Jerry Jones: The Cowboys Can Sell Over $10 Billion But He’ll Never Do It

Every year when Forbes releases its annual rankings of the most valuable sports teams in the world Cowboys in Dallas Generally landing at the top of them.

The Cowboys are Team America and the biggest draw in professional sports and that’s a big part of their value. They’re clearly approaching 30 without ever winning a championship, but in a world that sells, that’s not necessarily the most important thing.

Elsewhere in the National Football League Denver Broncos It is currently for sale and is expected to sell for somewhere in the range of $4.5 billion. Obviously, that’s a lot of money, but owning an NFL team is a very profitable business, so it makes sense that anyone who ends up buying it will make a big profit.

What would the Dallas Cowboys sell for if they were finally in the market? Jerry Jones answer things at least twice that and then some.

Jerry Jones says the Dallas Cowboys could sell for more than $10 billion, but he’d never do it

While the Cowboys title drought hasn’t hit three decades after Jerry Jones actually owns the team and we all know he certainly made up for the $150 million he invested in the team when he bought it back in 1989. Again, owning an NFL team overall is This leads to an increase in the filling of the pockets.

In this week Football morning in America Peter King asked Jerry Jones about the pending sale of the Broncos and told him that an appraiser said the Cowboys could go for roughly $8 to $8.5 billion. Jerry thinks it’s a little more than that.

Amazing, especially given that when Forbes It did its annual franchise review this year, and the Bronco ranked No. 10. So, if the Broncos are at number 10 and are worth $4.5 billion, what is the value of a cowboy rolling in dough? Forbes $6.5 billion. The smartest business consultant in NFL circles, Mark Gunness, told me he thinks Jones would make $8 billion, or $8.5 billion, if he tried to sell. When asked by Jones, he said:


In response to a question for clarification, he said, “More than 10 billion dollars.”
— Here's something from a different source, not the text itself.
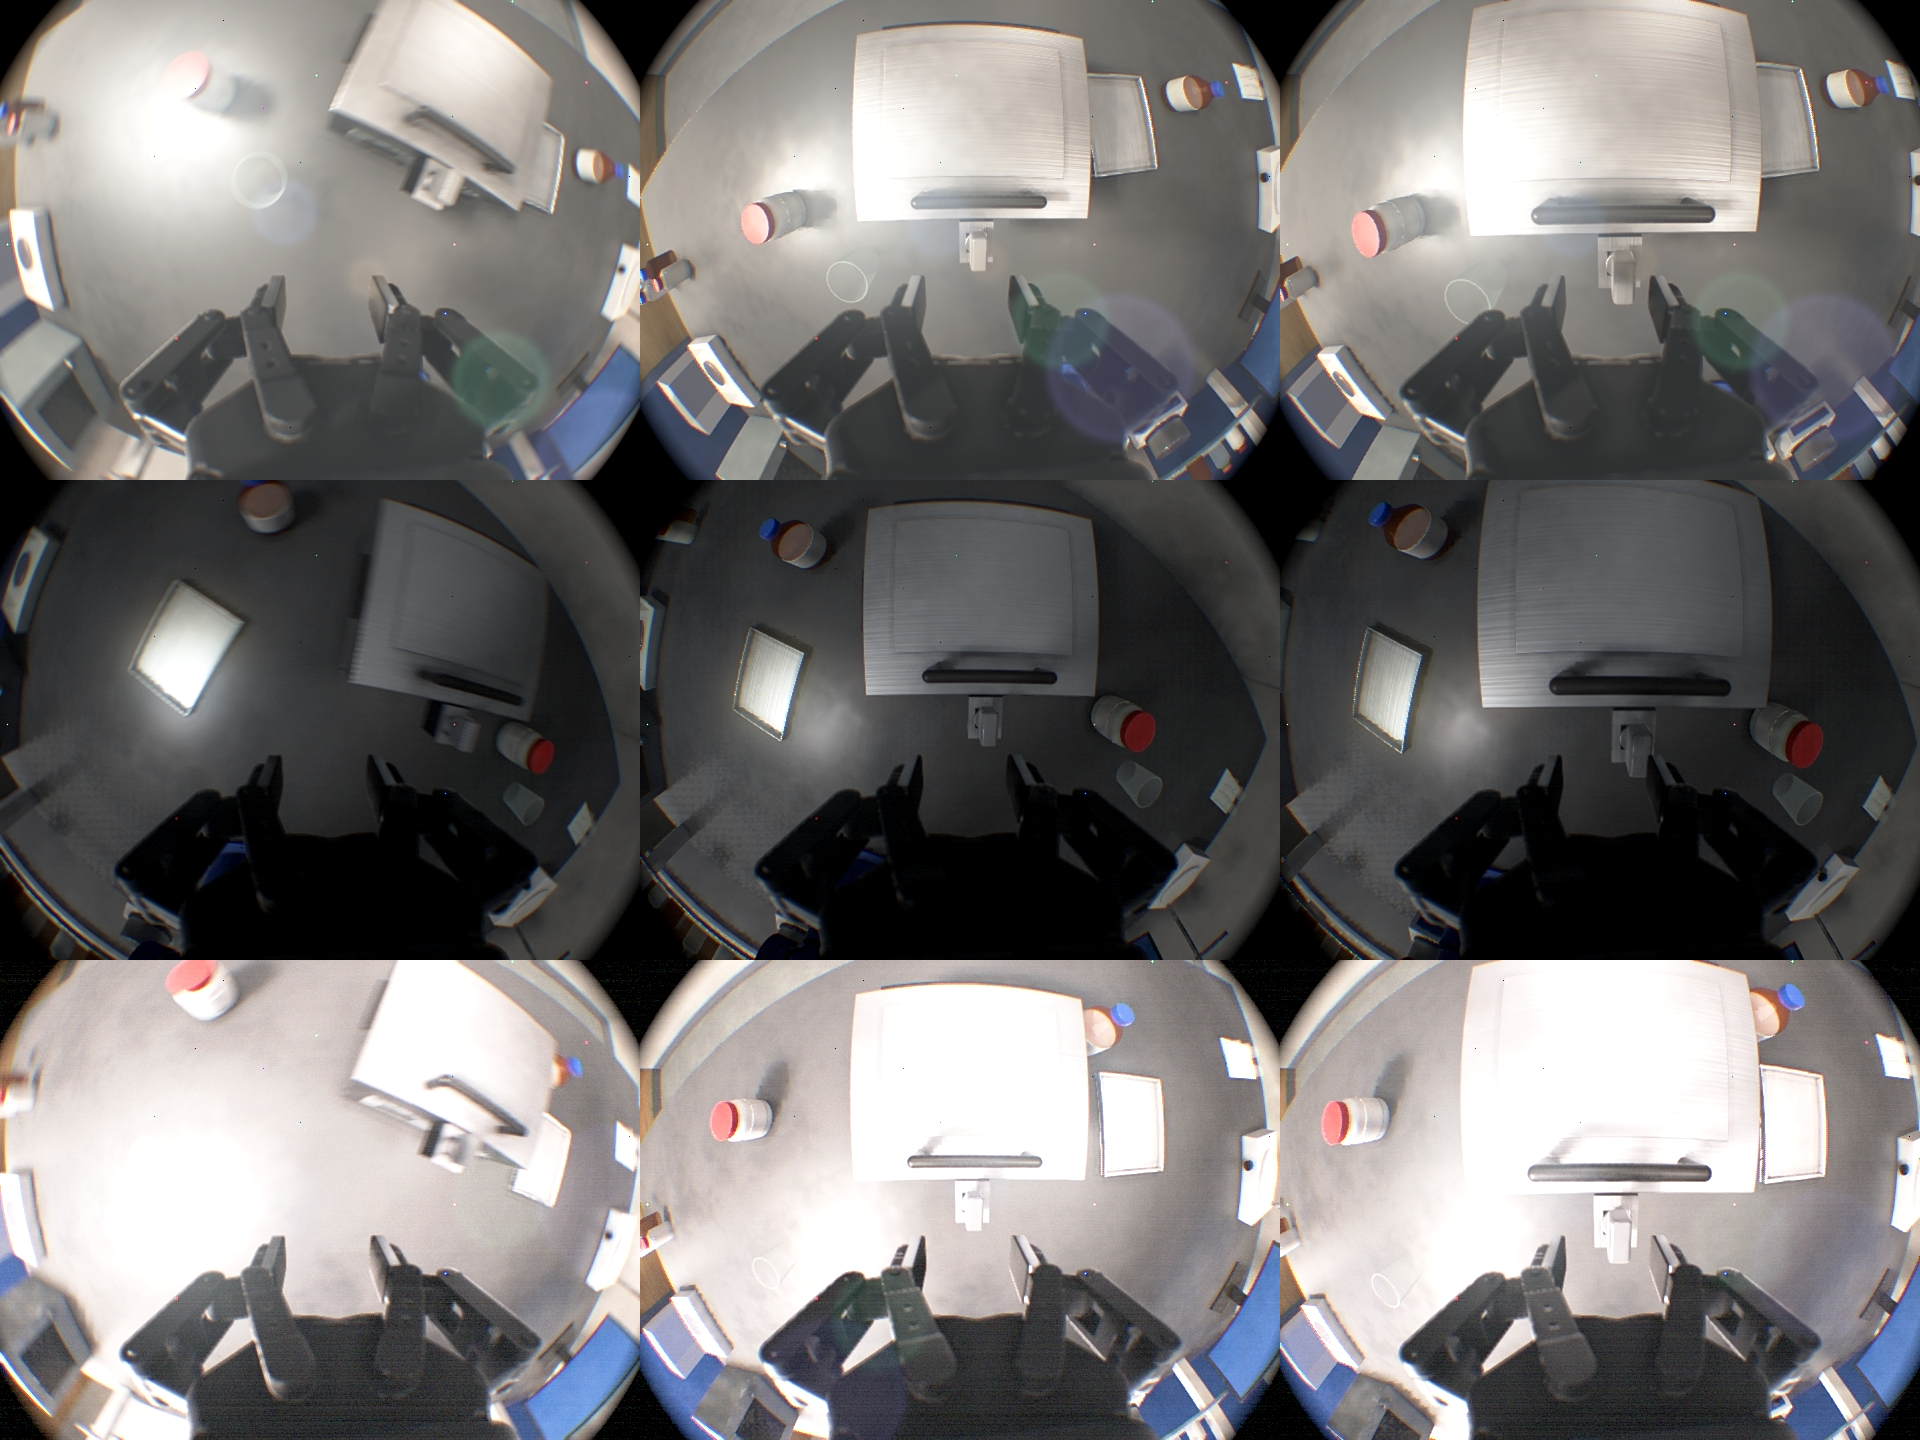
“But let me make that very clear,” Jones said. “I will say it emphatically. I will never do it. I will never sell the cowboys. Never.”

That’s a ridiculous number but it’s not so ridiculous to consider that the Cowboys could set a massive record if they were sold. Jerry apparently made it clear that he would never sell the team, so whatever rating the team would have will ultimately be moot to some degree.
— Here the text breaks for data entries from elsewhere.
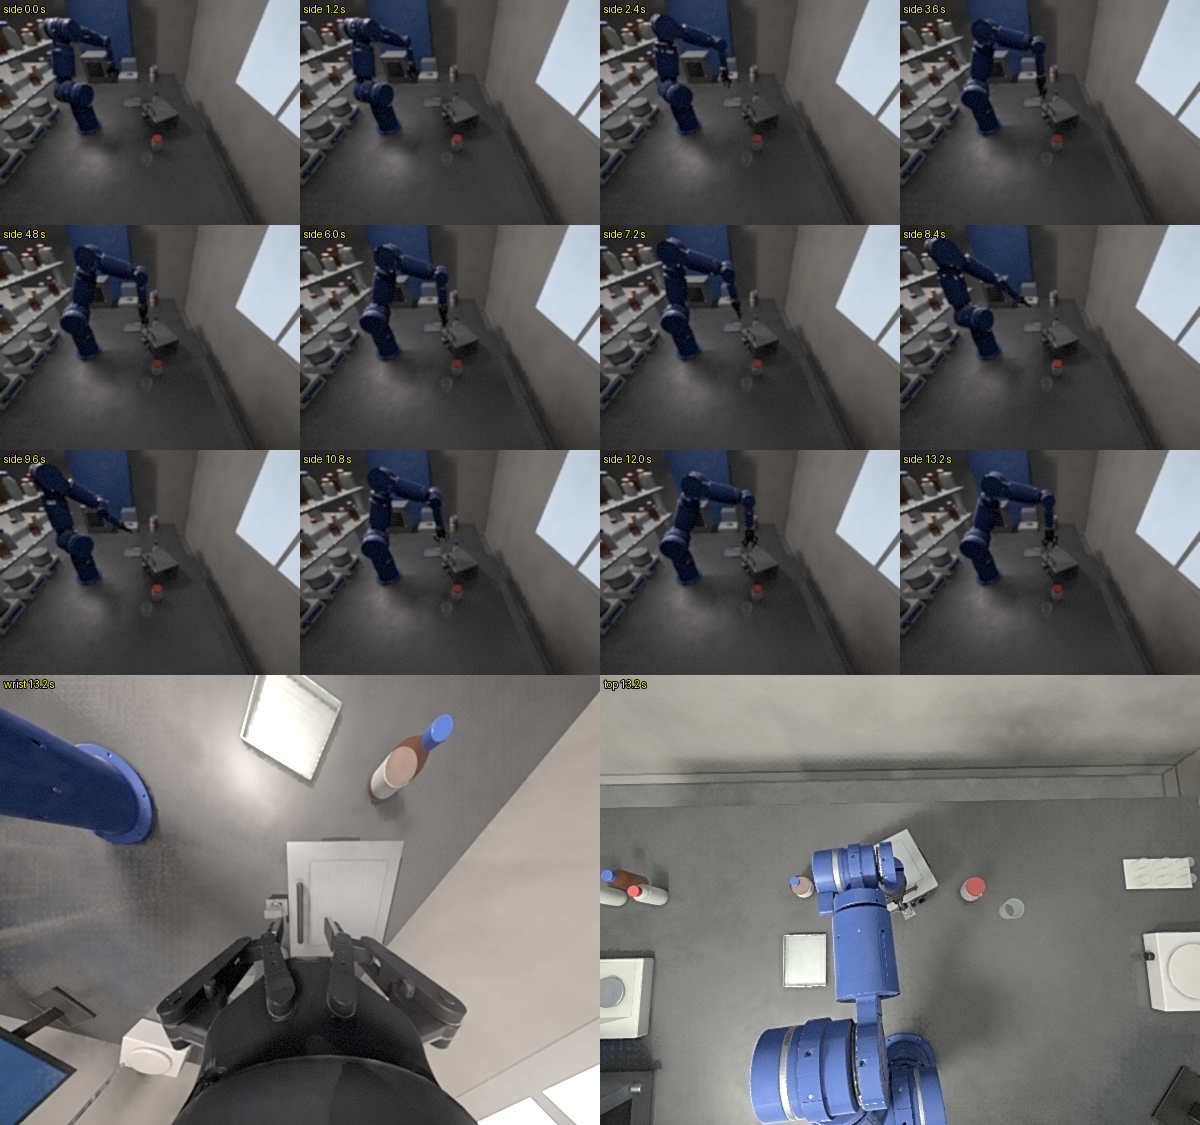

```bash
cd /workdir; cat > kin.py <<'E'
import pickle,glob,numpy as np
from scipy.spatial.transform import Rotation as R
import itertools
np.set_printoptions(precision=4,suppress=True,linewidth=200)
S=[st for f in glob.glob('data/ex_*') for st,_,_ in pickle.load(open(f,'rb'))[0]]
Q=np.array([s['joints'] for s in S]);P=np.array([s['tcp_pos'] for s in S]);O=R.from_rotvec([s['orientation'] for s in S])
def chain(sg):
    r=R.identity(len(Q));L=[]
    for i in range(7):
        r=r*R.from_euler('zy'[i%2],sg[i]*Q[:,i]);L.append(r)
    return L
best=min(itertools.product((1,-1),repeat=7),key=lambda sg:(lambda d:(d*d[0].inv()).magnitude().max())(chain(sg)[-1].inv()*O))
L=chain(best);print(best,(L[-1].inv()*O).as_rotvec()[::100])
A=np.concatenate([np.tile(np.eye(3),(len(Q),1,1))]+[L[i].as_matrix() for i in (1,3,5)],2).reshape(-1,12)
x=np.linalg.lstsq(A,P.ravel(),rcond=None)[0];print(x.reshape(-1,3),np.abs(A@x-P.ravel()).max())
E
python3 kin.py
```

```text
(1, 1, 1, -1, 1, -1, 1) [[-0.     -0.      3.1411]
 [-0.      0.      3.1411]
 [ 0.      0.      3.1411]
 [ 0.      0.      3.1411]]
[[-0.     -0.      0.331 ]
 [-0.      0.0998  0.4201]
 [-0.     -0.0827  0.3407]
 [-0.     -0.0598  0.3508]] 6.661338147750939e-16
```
The Cowboys had a great deal of football success early in Jones’ tenure as owner, president and general manager, but most of his tenure now appears to have featured the Cowboys as the center of attention without any hardware to display.

This is by no means news, but another part of Jerry’s conversation with Peter King was about this idea. Jerry has indicated that he loves his team to be a part of the show and that he thinks fans enjoy the things associated with that like having the owner in the newspaper every now and then.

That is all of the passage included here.